Longtime activist and author Sam Daley-Harris offered me his thoughts on sustainable and successful political action. Harris is the founder of the lobbying group RESULTS and has laid out his strategy for social justice in a book called “Reclaiming Our Democracy: Healing the Break Between People and Government,” now out in its 20th anniversary edition. His approach to progressive political action is slow, steady, results oriented and far more traditional than Occupy Wall Street.In explaining his own transformation, Harris told me how he got involved in the movement to address world hunger. In the beginning he thought, “Hunger was inevitable because there are no solutions. If there were solutions somebody would have done something by now … but I … realized there was no mystery to growing food, or clean water or basic literacy. I wasn’t hopeless about the lack of solutions; I was hopeless about human nature, that people would just never get around to doing what could be done. [But] there was one human nature I was in control of — my own.”

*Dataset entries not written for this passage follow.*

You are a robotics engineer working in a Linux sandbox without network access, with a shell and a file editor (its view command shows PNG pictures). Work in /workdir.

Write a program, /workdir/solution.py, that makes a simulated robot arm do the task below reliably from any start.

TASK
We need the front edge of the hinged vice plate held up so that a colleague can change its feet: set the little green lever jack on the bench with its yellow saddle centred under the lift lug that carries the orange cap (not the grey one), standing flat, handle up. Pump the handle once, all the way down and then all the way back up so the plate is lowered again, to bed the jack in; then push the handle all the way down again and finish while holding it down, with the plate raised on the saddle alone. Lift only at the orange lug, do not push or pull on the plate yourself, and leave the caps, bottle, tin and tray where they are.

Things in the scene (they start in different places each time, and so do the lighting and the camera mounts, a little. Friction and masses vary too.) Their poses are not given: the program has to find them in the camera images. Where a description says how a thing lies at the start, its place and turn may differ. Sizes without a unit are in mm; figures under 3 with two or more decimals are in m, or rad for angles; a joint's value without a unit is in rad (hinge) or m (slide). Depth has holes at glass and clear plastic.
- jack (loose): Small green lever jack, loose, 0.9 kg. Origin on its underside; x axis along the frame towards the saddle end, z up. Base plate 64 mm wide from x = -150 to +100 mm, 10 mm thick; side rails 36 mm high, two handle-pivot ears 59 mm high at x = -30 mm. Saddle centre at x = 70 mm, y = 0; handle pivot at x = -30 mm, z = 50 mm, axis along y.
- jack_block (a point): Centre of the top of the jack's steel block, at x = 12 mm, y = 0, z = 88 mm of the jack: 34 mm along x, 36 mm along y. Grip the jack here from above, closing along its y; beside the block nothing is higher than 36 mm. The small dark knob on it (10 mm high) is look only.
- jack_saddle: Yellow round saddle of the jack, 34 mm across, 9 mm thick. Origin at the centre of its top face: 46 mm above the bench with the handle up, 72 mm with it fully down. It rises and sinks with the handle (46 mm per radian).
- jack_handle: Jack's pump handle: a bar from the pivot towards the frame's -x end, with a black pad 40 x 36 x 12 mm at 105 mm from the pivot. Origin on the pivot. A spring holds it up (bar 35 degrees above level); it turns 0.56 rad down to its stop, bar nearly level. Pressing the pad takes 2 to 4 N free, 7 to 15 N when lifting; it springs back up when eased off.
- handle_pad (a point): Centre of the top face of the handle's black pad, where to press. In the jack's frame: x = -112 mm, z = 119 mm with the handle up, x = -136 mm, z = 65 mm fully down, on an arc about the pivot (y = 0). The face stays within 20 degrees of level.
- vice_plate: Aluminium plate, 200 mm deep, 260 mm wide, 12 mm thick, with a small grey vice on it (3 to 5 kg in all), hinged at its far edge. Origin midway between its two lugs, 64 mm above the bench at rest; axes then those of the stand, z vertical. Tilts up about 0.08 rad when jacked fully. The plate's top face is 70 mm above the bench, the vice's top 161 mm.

Harris, who has worked on global child mortality for more than 30 years, pointed out that the number of children’s deaths worldwide from vaccine-preventable diseases has dropped from 41,000 in 1984 to 18,000 today. “Year in and year out, decade in and decade out, RESULTS volunteers were working on that,” he said.

Under the model he devised, citizen volunteers join small groups of like-minded people, obtain training, education and communication skills on a specific problem and an equally specific solution to solve that problem. They break into public consciousness through traditional methods such as newspaper editorials and letters to the editor, and they directly pressure their elected officials — appealing to their sense of justice — to sponsor important legislation.

It’s certainly not as sexy as camping in a public place, holding general assemblies out in the open, marching and chanting slogans. And it does not work for the type of radical change OWS participants might have envisioned. But Harris’ approach offers a staid, yet relatively effective method of incremental reform that works within existing political systems.

There is merit in both approaches to activism — sometimes society needs the type of revolutionary spark embodied by Occupy Wall Street. And sometimes that spark needs to be followed by sustainable organizing that can foment change in baby steps through arduous work and even traditional channels.

Clearly OWS’ cause is still urgent: Wall Street is booming while wages are stagnant. Congress wants to cut food stamps even though poverty remains at a shocking 15 percent. And worst of all, the very same practices that led to the Great Recession are still legal, if barely.

But the piecemeal solutions are simple even if they won’t overturn capitalism: increasing the minimum wage, preserving and strengthening the food stamp program, prosecuting Lehman Brothers’ executives, passing regulations strong enough to curb recession-provoking practices.

As a warning of how well Wall Street has recovered five years after the crash and two years after Occupy Wall Street, the HuffPost’s Hallman dug into the current whereabouts of 63 Lehman executives and found that “most of them have not sought to hide their former Lehman association. … Remember those iconic images of the Lehman employees walking out with boxes and all their possessions that were beamed around the world right after they filed for bankruptcy? I was personally surprised to find that many of them had taken those boxes across the street.”

What’s to stop Lehman’s onetime employees from repeating their dubious deeds in other venues? “Not enough has been done. The possibility of another Lehman-type disaster is still a reality,” Hallman argued.

In today’s climate, even baby steps could make a world of difference. America’s wealthy elites have enjoyed so much privilege, they may think they are immune to popular discontent.

But if activists can combine the beautiful rage of Occupy Wall Street with some of the tried-and-tested methods of incremental political change, maybe someday justice will rain on Wall Street’s parade.